Fig. 5. Top: 3D details of an open-rotor mixer. Bottom: near-blades flow features in the 2D rotor plane. Left: strain-rate; Center: fluidity; Right: stress fields at 60rpm [10].

References

[1] M Ellero, M Kröger, S Hess (2002), Viscoelastic flows studied by smoothed particle dynamics, Journal of Non-Newtonian Fluid Mechanics 105 (1), 35-51. doi.

[2] M Ellero, P Espanol, EG Flekkøy (2003) Thermodynamically consistent fluid particle model for viscoelastic flows , Physical Review E 68 (4), 041504. doi

[3] Ellero, M. and R. Tanner (2005). SPH simulations of transient viscoelastic flows at low Reynolds number. Journal of Non-Newtonian Fluid Mechanics 132(13), 61 –72. doi

[4] A Vázquez-Quesada, M Ellero, P Español (2009), Smoothed particle hydrodynamic model for viscoelastic fluids with thermal fluctuations Physical Review E 79 (5), 056707. doi

[5] A Vázquez-Quesada, M Ellero (2012), SPH simulations of a viscoelastic flow around a periodic array of cylinders confined in a channel Journal of Non-Newtonian Fluid Mechanics 167, 1-8. doi

[6] Grilli, M., A. Vazquez-Quesada, and M. Ellero (2013). Transition to Elastic Turbulence and Mixing in a Periodic Channel Flow. Phys. Rev. Lett. 110, 174501(5). doi.

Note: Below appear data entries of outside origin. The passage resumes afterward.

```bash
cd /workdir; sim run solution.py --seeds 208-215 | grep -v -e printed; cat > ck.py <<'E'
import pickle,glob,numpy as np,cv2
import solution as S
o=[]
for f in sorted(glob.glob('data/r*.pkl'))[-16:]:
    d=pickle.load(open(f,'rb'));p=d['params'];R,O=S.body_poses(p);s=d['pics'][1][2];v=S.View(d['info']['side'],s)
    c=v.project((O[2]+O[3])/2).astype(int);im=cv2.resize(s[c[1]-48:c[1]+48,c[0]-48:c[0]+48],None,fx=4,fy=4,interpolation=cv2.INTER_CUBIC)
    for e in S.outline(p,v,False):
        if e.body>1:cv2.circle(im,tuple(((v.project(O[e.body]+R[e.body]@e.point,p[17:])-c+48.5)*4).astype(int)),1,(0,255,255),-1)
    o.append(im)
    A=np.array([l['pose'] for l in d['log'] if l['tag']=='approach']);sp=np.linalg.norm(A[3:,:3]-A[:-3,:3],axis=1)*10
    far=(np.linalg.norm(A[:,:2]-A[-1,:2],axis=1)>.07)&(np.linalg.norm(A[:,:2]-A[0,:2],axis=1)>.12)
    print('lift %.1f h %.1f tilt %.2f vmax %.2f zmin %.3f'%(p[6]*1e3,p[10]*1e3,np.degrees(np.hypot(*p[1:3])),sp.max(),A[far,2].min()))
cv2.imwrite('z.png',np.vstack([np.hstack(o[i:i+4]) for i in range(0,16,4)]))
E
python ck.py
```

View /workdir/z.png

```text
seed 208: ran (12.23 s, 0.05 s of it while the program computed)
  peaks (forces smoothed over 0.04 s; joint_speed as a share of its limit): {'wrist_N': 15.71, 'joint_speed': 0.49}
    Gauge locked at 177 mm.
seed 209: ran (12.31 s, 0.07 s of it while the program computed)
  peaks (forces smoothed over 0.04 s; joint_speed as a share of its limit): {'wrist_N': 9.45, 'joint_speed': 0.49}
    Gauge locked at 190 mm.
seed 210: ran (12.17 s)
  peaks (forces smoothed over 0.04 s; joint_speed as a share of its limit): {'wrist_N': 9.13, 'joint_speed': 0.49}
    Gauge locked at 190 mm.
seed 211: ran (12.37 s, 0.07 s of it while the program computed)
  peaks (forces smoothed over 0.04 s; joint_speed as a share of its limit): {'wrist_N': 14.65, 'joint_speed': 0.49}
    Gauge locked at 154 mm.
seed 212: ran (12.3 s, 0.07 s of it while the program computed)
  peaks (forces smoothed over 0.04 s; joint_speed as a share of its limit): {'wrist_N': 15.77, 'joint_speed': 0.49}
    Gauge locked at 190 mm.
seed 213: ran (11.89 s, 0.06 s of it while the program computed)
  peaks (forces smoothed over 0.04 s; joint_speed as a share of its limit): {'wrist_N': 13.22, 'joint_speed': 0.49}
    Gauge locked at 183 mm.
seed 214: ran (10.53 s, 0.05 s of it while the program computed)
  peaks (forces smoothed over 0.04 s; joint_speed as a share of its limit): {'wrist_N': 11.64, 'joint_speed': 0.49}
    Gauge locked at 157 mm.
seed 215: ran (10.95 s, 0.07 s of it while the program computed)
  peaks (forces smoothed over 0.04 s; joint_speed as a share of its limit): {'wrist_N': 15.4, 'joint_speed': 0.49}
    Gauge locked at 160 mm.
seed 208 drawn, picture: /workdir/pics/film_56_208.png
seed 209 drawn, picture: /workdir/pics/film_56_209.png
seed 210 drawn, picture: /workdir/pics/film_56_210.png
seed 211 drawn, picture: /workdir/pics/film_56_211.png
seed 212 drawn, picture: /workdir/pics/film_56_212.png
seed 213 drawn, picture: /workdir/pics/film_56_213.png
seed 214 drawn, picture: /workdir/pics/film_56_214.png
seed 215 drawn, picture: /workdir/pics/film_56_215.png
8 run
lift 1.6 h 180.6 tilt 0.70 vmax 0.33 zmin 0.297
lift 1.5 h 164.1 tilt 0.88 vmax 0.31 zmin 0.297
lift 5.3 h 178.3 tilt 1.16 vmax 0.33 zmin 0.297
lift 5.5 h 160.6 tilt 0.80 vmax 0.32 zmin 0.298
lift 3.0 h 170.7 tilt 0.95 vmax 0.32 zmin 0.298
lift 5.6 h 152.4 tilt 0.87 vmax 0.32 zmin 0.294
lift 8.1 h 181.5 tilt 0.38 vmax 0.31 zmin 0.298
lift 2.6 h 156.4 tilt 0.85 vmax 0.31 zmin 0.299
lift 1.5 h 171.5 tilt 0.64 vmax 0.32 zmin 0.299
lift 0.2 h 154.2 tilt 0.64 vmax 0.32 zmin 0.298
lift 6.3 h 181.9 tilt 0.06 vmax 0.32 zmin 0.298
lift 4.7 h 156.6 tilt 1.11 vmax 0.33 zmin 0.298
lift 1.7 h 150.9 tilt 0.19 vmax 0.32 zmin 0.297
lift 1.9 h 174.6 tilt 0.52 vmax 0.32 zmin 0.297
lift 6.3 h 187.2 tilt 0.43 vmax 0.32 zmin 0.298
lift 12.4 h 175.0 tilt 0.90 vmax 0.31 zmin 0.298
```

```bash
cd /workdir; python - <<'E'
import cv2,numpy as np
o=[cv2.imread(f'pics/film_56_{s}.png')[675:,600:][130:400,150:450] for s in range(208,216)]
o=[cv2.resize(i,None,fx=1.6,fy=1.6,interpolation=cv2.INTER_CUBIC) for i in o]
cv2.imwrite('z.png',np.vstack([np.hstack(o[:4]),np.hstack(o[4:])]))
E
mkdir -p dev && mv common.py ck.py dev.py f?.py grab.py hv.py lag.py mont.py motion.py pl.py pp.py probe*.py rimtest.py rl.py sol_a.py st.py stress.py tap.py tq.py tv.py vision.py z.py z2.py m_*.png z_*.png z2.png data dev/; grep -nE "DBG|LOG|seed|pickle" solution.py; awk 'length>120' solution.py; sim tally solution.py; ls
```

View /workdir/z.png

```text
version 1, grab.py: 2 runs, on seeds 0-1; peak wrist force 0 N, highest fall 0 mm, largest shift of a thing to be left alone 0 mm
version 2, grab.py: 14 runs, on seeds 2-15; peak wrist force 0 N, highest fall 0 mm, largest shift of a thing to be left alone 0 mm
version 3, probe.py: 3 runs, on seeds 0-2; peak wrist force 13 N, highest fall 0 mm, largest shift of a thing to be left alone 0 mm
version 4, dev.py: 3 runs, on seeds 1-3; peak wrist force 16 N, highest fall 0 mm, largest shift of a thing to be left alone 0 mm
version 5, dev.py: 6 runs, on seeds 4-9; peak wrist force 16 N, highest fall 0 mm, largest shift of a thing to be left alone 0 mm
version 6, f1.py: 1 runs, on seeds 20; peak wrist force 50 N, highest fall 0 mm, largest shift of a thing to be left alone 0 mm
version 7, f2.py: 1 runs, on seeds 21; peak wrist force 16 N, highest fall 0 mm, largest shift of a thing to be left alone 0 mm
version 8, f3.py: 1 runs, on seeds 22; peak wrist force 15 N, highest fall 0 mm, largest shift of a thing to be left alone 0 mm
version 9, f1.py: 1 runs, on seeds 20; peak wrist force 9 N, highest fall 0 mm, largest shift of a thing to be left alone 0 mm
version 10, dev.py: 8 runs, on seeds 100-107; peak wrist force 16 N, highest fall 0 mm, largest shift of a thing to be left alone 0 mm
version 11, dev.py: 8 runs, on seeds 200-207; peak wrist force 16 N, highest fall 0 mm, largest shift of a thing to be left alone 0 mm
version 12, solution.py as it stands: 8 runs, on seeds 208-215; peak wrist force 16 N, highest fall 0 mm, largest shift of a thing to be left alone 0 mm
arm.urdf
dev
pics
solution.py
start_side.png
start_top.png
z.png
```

[7] E Rossi, IG de Beristain, A Vazquez-Quesada, JE López-Aguilar, M Ellero (2022), SPH simulations of thixo-viscoplastic fluid flow past a cylinder Journal of Non-Newtonian Fluid Mechanics 308, 104891. doi

[8] E Lopez-Aguilar, O Resendiz-Tolentino, HR Tamaddon-Jahromi,M Ellero, O Manero (2022), Flow past a sphere: Numerical predictions of thixo-viscoelastoplastic wormlike micellar solutions J, Journal of Non-Newtonian Fluid Mechanics 309, 104902. doi

[9] P Angerman, SS Prasanna-Kuymar, B Sandnes, R Seto, M Ellero (2024), Microstructural SPH Model and Simulations of Discontinuous Shear-Thickening Fluids, Phys. Fluids (in press).  doi

[10] I Garcia-Beristain, M Figueroa-Landeta, JE López-Aguilar, MG de Cortazar, F. Girot, M. Ellero (2023), Numerical simulations of thixotropic semi-solid aluminium alloys in open-rotor and rotor-stator mixers Journal of Non-Newtonian Fluid Mechanics, 321, 105128. doi

[11] L. Santelli, A. Vazquez-Quesada, M. Ellero (2023), Smoothed Particle Hydrodynamics model for integral multimodes and fractional viscoelasticity, Journal of Non-Newtonian Fluid Mechanics, under submission.